A large hole had formed in my lab coat. It was getting caught in everything so I decided to mend it. My work place had told us that "dirty, lost or damaged you are responsible for your coat" I was not about to shell out cash for a coat.
I started off darning the hole, if you don't know, darning is hand stitching a hole using running stitches and a weaving method. But I soon realized it wasn't giving me the result I wanted. The fabric was still flimsy, so I ventured deeper into YouTube and found a wonderful channel called Sashiko Story, they also have a Tumblr page its @sashico , and a workshop in NYC.
The Japanese teacher makes wonderful videos full of instruction and stories filled with historian context. Sashiko is a embroidery technique developed in Japan, by the ordinary and poor folk for mending, patching, strengthening and extending the life of a piece of fabric or garment. Garments that saw repetitive sashiko mending is known as boro, a type of patchwork. Sashiko is relatively easy to do compared to other hand stitching techniques as it implements pretty much only the running stitch.

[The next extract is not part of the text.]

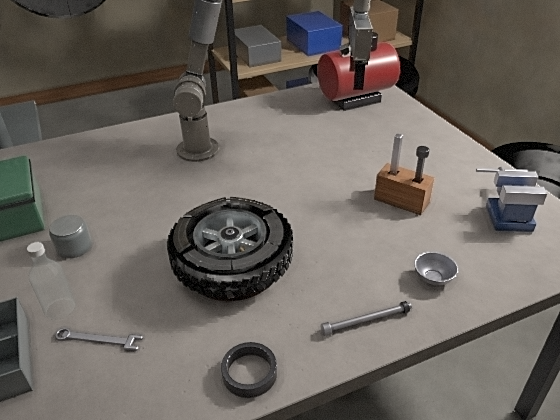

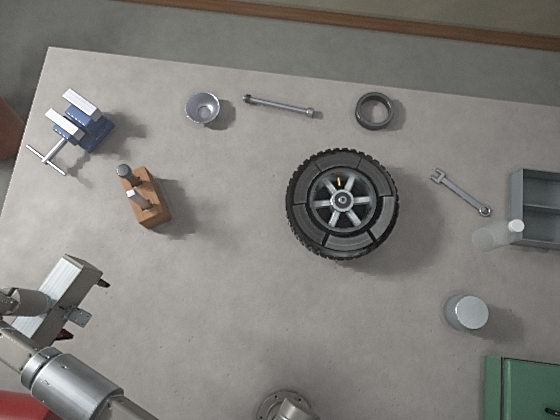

I binge watched his videos, picked up the technique he teaches, and tried it out on my coat while listening to his live streams. I have to say the holding technique reminded me of how my grandma would mend clothes. She was fast. And the end result made me giddy. The hole was now closed! The darning had held the original threads together, the sashiko, helped it close it up more and made it stiffer and the texture is delightful. As a tactile person, the sensation was very satisfying.
A day later, I looked over at my coat and noticed the pattern that I used also resembled leaves. Now from my limited knowledge, sashiko traditionally doesn't use fill ins, but I've been also been binging on the channel Chinese Hand Embroidery that teaches the Suzhou techniques, and leaves, flowers and nature were on my mind. So I decided to fill in some of the spaces, despite not using the techniques.
I couldn't be more pleased and happy with my coat. When I'm stressed at work, the difference in texture helps relax me, the stiffness is also very grounding to me. And the best part was the mend was very easy to do, and the result is quite beautiful in my eyes...and I no longer get caught by the drawers.
So I highly recommend checking out the 2 YouTube channels. Maybe they might spark some mending projects.
I am also just delighted that this little patch job reflects my Asian American identity back to me. And reminds me I can use both western techniques but also from China where my family is from, but also learn and enjoy from other Asian cultures.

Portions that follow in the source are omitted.